Russia raises key interest rate to 5.5% as it struggles to control inflation

Russia’s central bank raised its key interest rate by 50 basis points as Moscow struggles taming inflation, which has been operating at its highest level for nearly five years.

The second straight 50 basis point increase in Russia’s interest rate led to 5.5 per cent, and the central bank said it was likely to raise rates again in the future because “the balance of risk has shifted significantly towards pro-inflationary risks”.

“Increasing inflationary pressure in the context of a full economic recovery could lead to a significant and long-term deviation of inflation from the target,” it said in a statement. This warrants the need for further increases in the key interest rate in the upcoming meetings. “

Annual consumer inflation rose to 6 percent last month, driven by the easing of Covid-19 restrictions that are helping the economy recover from the impact of the pandemic, and sharp rise in world food and commodity prices. This is the highest level since October 2016, and well above the central bank’s 4 percent target.
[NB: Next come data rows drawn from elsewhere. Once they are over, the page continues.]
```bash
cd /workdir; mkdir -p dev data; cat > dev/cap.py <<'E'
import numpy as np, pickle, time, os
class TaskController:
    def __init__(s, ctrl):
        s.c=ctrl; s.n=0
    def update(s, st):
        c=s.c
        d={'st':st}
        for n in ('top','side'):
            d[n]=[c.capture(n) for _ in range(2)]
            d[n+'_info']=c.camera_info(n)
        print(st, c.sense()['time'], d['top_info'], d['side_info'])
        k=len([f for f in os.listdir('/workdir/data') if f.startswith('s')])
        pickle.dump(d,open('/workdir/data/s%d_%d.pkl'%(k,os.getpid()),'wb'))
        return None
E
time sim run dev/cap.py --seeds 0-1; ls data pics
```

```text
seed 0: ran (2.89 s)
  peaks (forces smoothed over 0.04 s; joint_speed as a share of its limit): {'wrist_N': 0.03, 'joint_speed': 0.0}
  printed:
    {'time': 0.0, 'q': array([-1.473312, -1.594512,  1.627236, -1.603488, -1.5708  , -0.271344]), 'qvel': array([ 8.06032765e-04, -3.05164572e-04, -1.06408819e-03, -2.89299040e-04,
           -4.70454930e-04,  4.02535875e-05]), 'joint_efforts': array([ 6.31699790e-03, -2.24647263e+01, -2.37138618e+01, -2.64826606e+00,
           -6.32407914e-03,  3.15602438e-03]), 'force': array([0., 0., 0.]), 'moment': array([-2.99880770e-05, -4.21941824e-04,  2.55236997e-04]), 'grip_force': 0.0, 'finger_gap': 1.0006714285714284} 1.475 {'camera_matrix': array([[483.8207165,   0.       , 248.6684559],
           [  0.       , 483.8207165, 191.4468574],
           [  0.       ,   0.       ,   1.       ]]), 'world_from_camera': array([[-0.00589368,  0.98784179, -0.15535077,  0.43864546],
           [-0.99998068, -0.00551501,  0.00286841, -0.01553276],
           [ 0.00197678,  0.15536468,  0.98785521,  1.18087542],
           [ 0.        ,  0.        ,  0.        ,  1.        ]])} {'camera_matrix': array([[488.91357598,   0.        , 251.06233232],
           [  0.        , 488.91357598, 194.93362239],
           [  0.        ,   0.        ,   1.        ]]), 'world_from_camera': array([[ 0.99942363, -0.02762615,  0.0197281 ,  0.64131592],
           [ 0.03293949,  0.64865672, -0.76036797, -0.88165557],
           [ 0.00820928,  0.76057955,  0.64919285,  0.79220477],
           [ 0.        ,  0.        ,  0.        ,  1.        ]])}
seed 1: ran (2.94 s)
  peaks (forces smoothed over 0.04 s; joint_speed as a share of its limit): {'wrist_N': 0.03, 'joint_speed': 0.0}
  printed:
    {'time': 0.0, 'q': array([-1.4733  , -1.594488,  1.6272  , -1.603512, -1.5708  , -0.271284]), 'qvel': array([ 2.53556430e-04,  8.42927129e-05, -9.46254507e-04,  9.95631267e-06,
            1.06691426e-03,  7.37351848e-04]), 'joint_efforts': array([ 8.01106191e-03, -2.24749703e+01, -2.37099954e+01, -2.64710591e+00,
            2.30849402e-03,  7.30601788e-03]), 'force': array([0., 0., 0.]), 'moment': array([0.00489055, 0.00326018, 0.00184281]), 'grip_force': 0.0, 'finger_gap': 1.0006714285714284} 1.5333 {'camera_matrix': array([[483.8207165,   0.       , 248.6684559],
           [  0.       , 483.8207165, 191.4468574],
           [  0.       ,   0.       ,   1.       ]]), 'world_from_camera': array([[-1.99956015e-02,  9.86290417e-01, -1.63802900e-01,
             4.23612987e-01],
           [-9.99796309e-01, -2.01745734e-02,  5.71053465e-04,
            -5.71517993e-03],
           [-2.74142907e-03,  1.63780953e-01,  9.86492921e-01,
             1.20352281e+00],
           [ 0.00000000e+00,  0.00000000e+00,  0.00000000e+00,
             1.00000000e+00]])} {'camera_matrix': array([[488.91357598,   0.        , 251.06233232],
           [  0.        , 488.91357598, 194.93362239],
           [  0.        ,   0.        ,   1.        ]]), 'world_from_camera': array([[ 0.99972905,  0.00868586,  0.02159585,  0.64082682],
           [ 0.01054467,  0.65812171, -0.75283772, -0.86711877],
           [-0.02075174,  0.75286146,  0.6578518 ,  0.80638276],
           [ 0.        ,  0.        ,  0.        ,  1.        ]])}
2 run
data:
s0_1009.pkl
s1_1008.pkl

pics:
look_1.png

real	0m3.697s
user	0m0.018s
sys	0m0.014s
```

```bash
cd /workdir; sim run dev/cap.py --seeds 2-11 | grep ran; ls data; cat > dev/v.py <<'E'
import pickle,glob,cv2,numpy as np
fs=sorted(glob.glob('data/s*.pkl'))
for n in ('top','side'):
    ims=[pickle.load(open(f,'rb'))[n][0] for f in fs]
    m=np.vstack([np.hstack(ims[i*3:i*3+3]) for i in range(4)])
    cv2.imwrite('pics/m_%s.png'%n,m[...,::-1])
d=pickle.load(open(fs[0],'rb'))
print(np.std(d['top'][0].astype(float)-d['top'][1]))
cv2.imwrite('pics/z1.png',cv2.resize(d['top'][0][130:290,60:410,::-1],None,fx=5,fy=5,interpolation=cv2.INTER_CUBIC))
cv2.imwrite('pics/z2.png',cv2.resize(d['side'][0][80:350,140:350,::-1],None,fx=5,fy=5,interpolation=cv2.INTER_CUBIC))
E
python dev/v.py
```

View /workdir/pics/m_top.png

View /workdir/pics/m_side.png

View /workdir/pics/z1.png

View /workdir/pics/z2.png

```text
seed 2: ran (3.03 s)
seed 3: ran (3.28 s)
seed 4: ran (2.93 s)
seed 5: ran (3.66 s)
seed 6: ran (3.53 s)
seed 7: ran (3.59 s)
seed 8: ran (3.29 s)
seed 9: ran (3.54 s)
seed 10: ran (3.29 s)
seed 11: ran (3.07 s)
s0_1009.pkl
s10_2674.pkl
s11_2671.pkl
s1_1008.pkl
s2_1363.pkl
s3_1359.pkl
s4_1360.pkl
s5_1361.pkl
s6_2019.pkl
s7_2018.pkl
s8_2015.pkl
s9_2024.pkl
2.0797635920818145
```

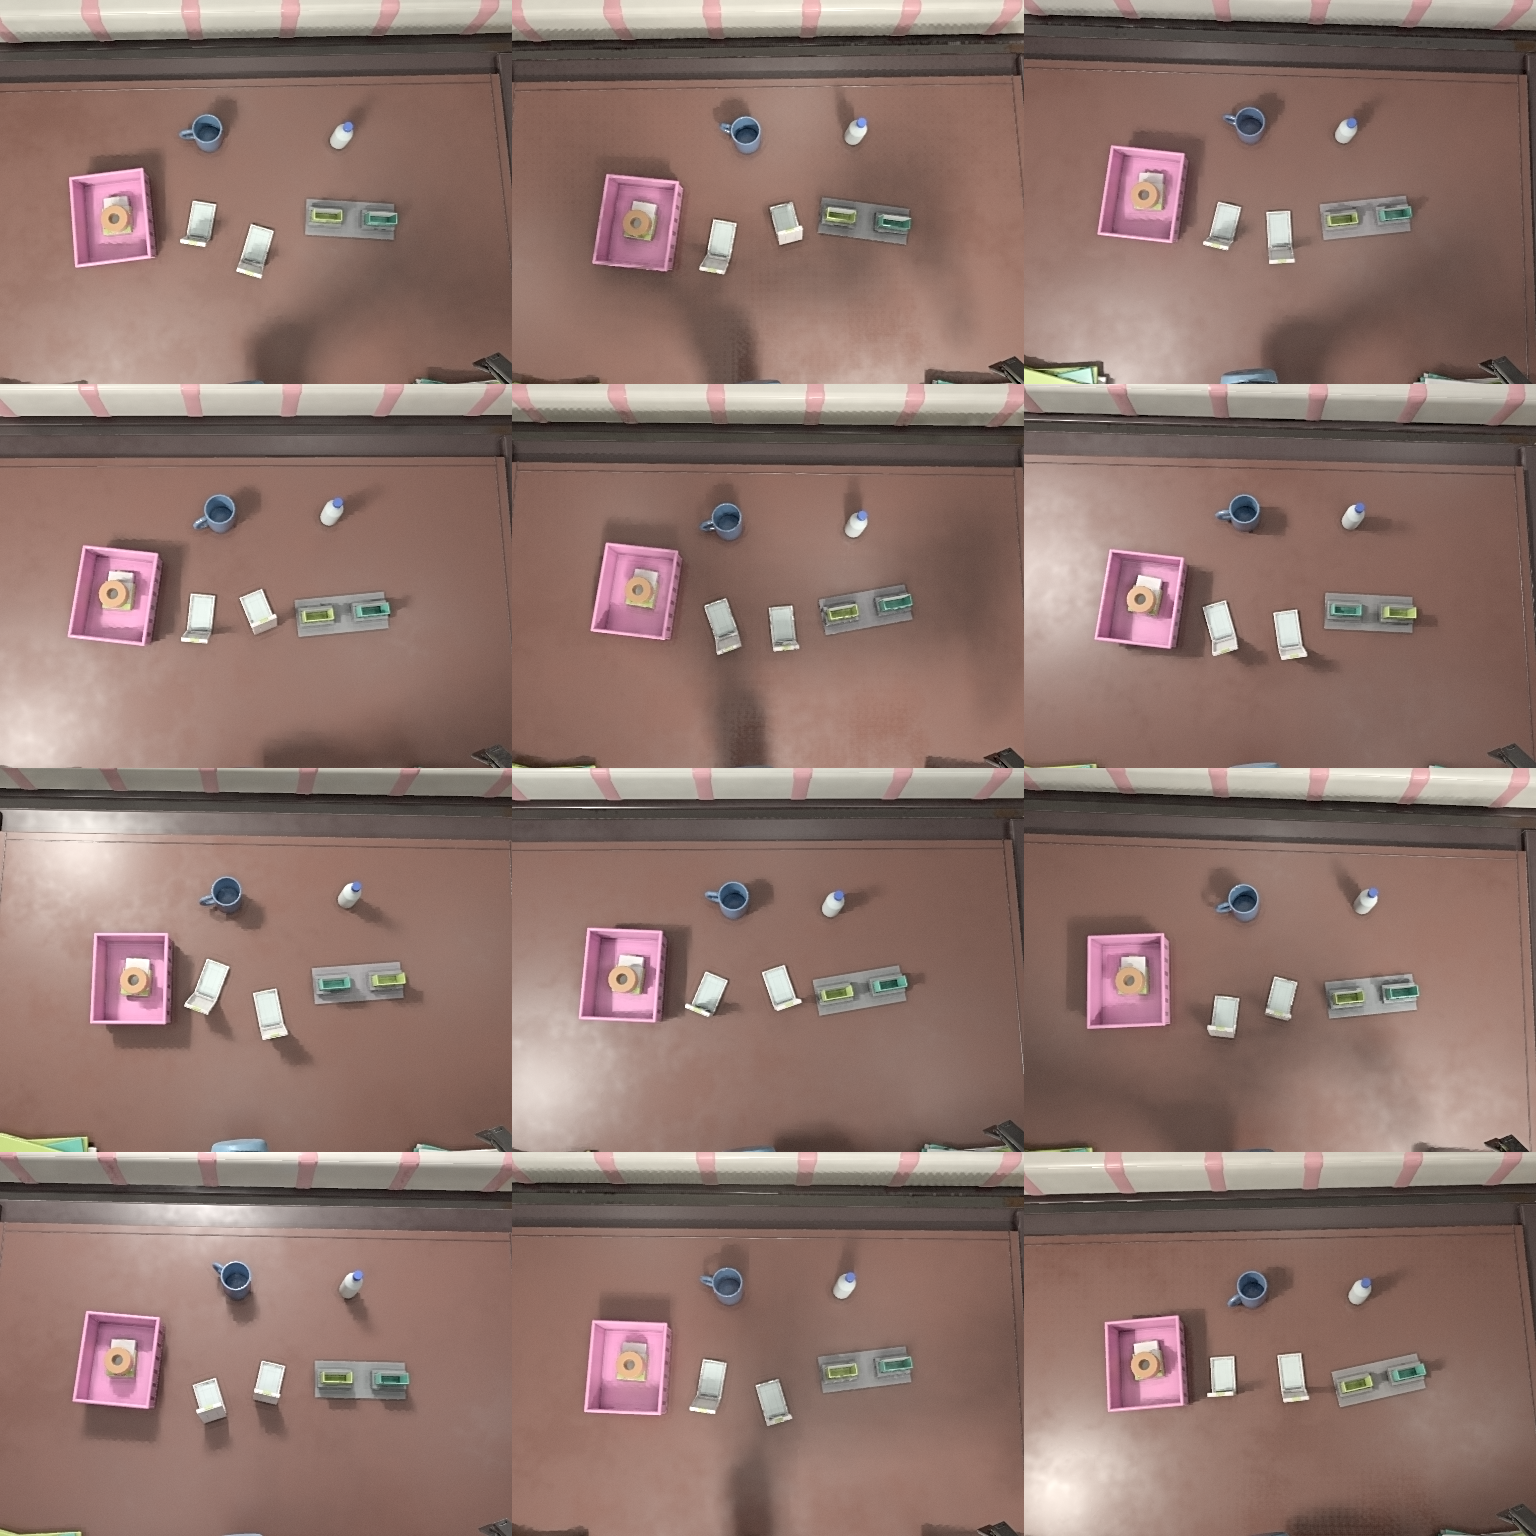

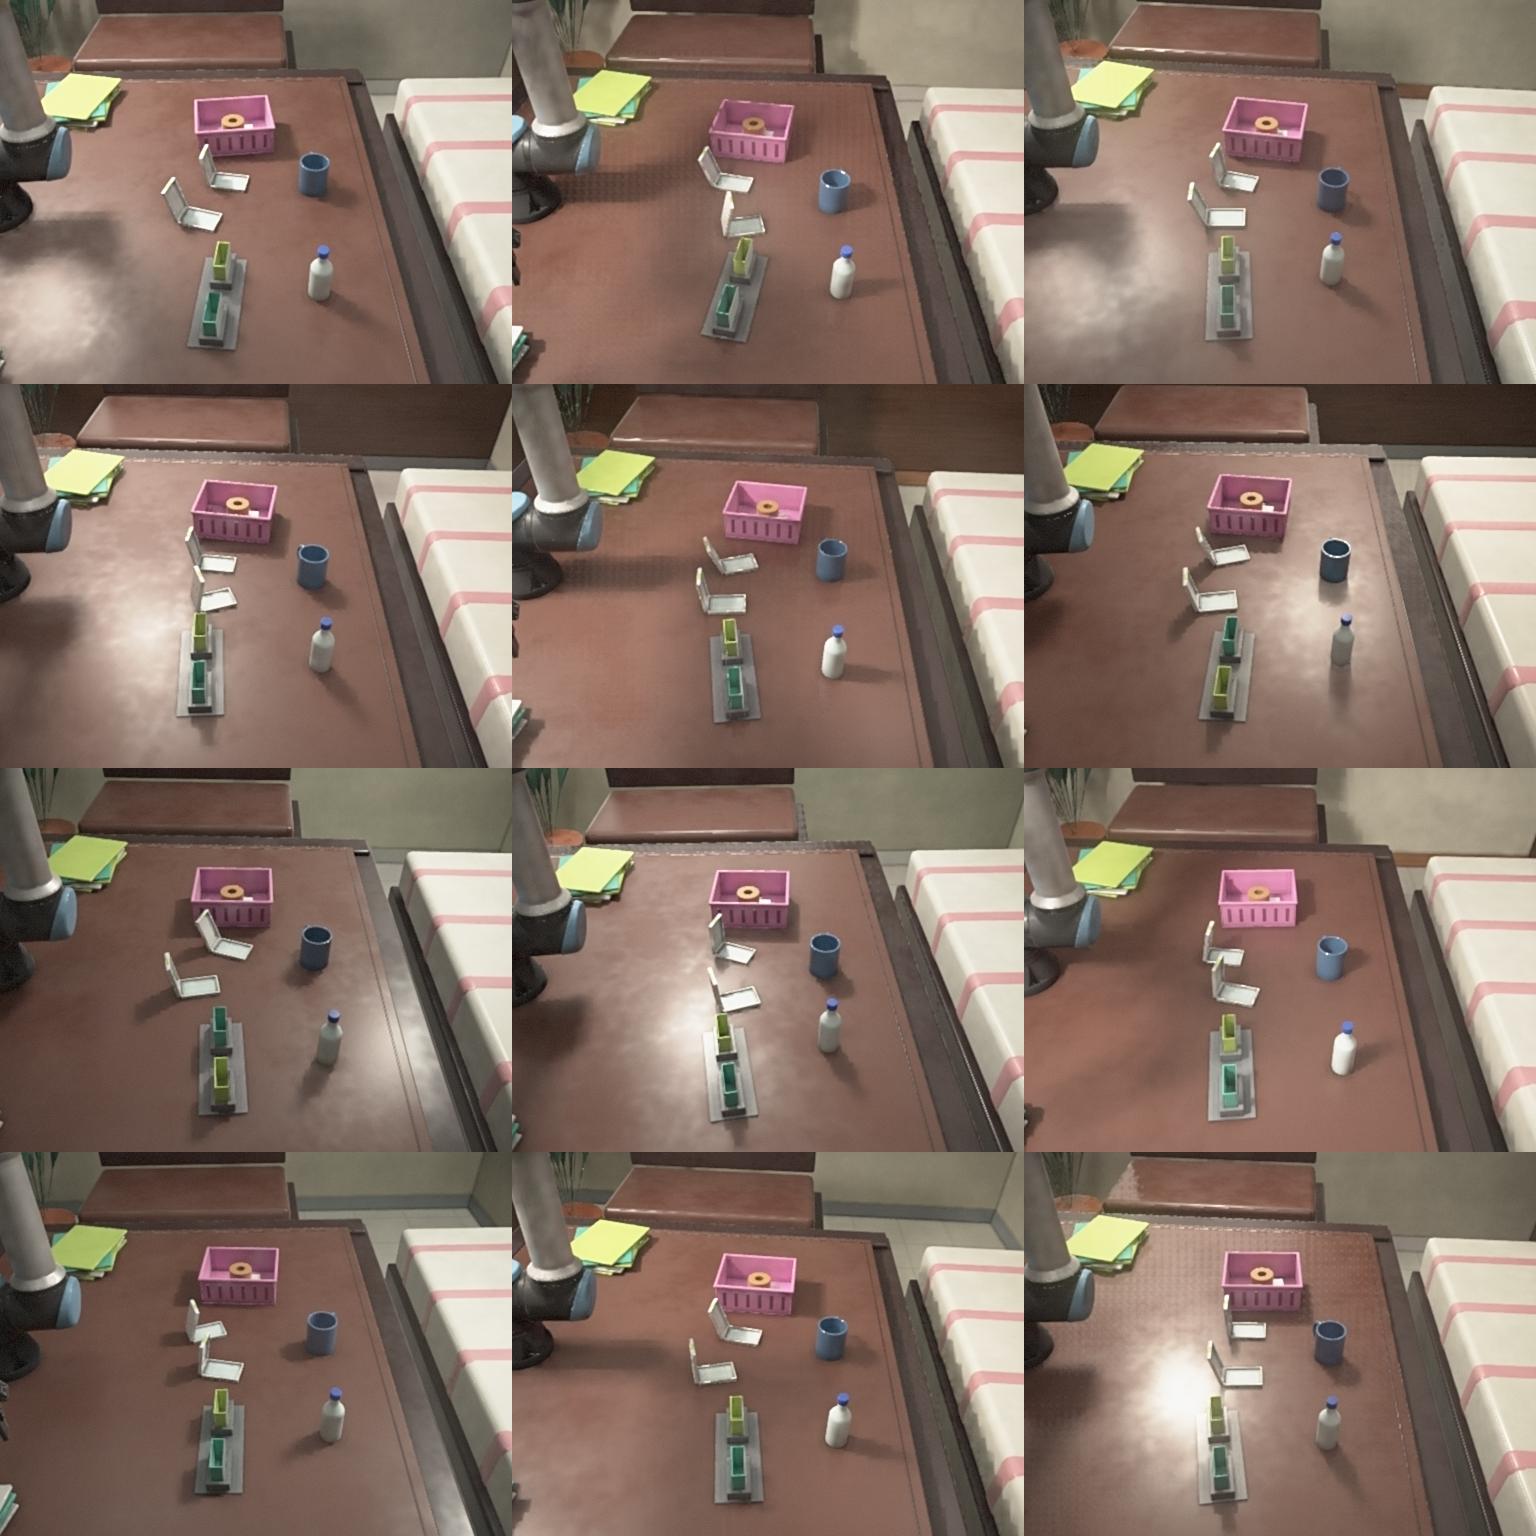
Rising prices, especially food, is a political problem for the Kremlin in a country where 20 million people – or one in seven – live below the poverty line, and memories of rationing and hyperinflation are less than a generation old.

Moscow, which has imposed some price caps on key household products, is considering new export quotas or additional duties on food products if global prices continue to rise, according to the country’s economy minister. For the Financial Times last week.

President Vladimir Putin said last week that inflation was one of Russia’s “most pressing problems,” along with a high unemployment rate since the coronavirus pandemic began.

“Key interest rate decisions will take into account actual and projected inflation dynamics related to the target and economic developments over the outlook horizon, as well as risks posed by domestic and external conditions and the reaction of financial markets,” the central bank said on Friday.

“Given the monetary policy stance, annual inflation will return to the Central Bank of Russia’s target in the second half of 2022 and will remain close to 4 percent thereafter,” she added.

Russia’s tightening cycle began in March, and in April Central Bank Governor Elvira Nabiullina said a “serious and significant increase” in the key rate could be justified to tame inflation, the bank’s primary focus.

The ruble was trading slightly higher on Friday, with one dollar buying 71.58 rupees shortly after the central bank’s announcement. The Russian currency has risen 8 percent since mid-April on expectations of higher interest rates and a tightening in oil prices, and is at an 11-month high against the dollar.